Here's the thing that surprises most agents: a BOP isn't just about protection—it's about savings. By bundling general liability and commercial property insurance into one policy, you typically save 10-15% compared to buying each separately. For real estate agents, that means comprehensive coverage at a price that makes sense for your business.

What's Actually Included in a BOP

A Business Owners Policy combines three core coverages that real estate professionals need most. Think of it as your foundational protection—it won't cover everything, but it handles the most common risks you face.

General liability insurance protects you when someone gets hurt or their property gets damaged because of your business operations. Real estate agents work with the public constantly, which means more exposure to these risks. Your BOP covers third-party lawsuits related to physical injuries—like a client slipping on a wet floor during an office visit—and property damage, such as accidentally breaking a valuable antique while staging a home. It also includes personal and advertising injury coverage, which handles claims like libel, slander, or copyright infringement in your marketing materials.

Commercial property insurance covers your business property—your office space, furniture, computers, signage, and any inventory you maintain. Whether you rent or own your office, this coverage protects against covered perils like fire, theft, vandalism, and weather damage. If a burst pipe floods your office and ruins your computers and files, commercial property coverage helps you replace them.

Business interruption coverage (also called business income coverage) is the third component, and it's automatically included in most BOPs. This is your safety net if a covered event forces you to temporarily close. If your office becomes unusable after a fire, business interruption coverage reimburses your lost income and helps pay ongoing expenses like rent and utilities while you're getting back on your feet.

When a BOP Makes Sense for Real Estate Agents

Not every real estate professional needs a BOP, but it's particularly well-suited for solo agents and small brokerages. Insurance companies design BOPs for small businesses, which typically means businesses with fewer than 100 employees and under $10 million in annual revenue. If you're running an independent agency or a small team, you likely fit this profile perfectly.

A BOP makes the most sense when you have business property to protect and regular interaction with clients. If you maintain an office—even a small one—where you meet clients, store equipment, or keep records, you need commercial property coverage. And if clients visit your office or you tour properties with them, general liability protection is essential. The BOP bundles these needs together efficiently.

For real estate agents specifically, BOP coverage costs between $60-$91 per month depending on your state, with Alaska on the lower end and New York on the higher end. That's well below the small business average of $147 per month. The cost reflects your relatively low-risk profile compared to industries with more physical hazards.

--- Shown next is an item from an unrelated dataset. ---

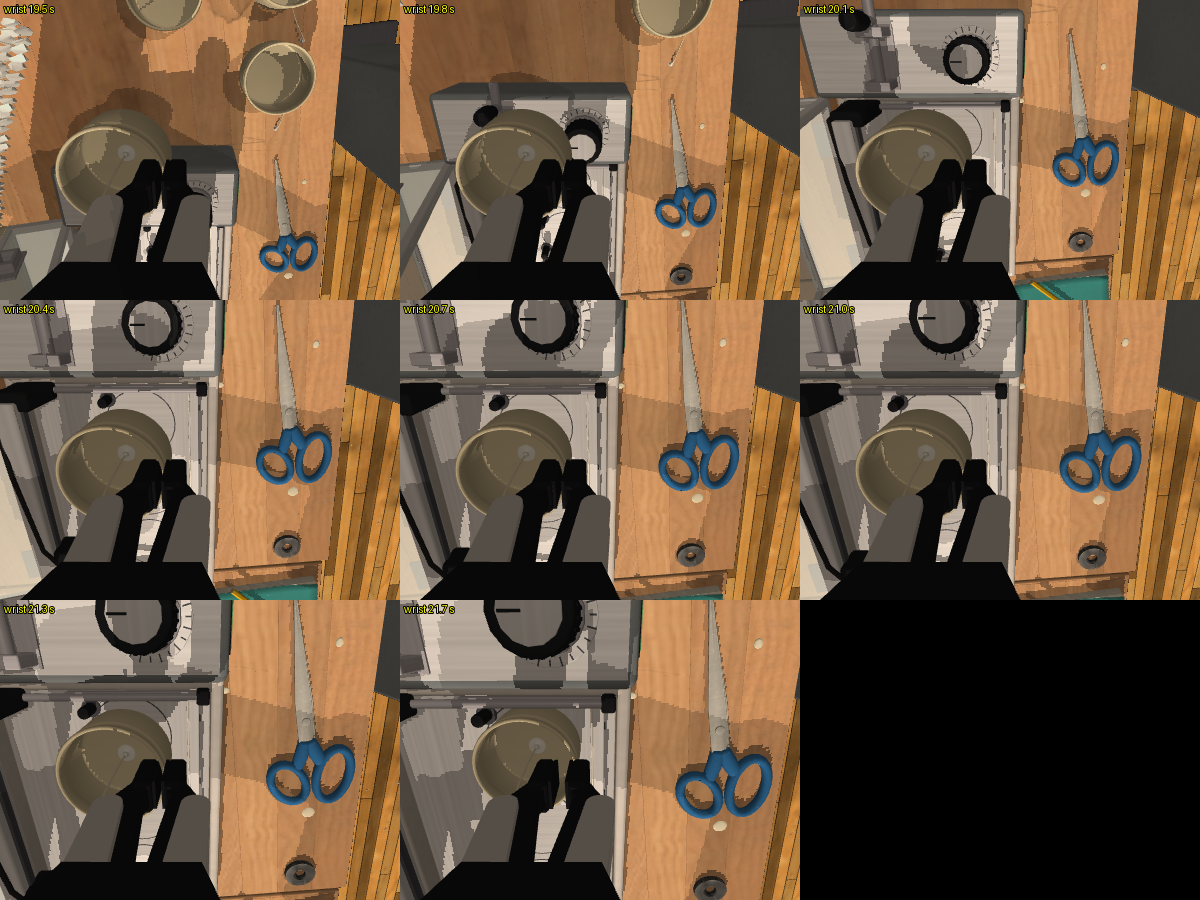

The savings really add up when you compare a BOP to purchasing policies separately. Buying general liability and commercial property insurance individually would cost more—carriers typically discount BOPs by 10-15% because bundling reduces their administrative costs and your overall risk profile. For a real estate agent paying around $75 per month for a BOP, you're likely saving $10-15 monthly compared to separate policies.

What a BOP Doesn't Cover

This is where agents sometimes get confused. A BOP handles physical risks—injuries, property damage, business interruption. But it doesn't cover professional mistakes or advice. That's where errors and omissions insurance (E&O), also called professional liability insurance, comes in.

E&O insurance protects you when a client claims you made a professional error that cost them money. Examples include missing a property defect disclosure, providing incorrect information about zoning regulations, or failing to communicate an offer properly. These aren't physical accidents—they're professional mistakes. A BOP won't help with these claims, which is why most real estate professionals carry both a BOP and E&O coverage.

In fact, some states legally require real estate professionals to carry E&O insurance. Even where it's not mandatory, many brokerages require their agents to maintain it, and lenders or clients often request proof of coverage before doing business with you. E&O typically costs around $59 per month for real estate agents, so budget for this alongside your BOP if you want complete protection.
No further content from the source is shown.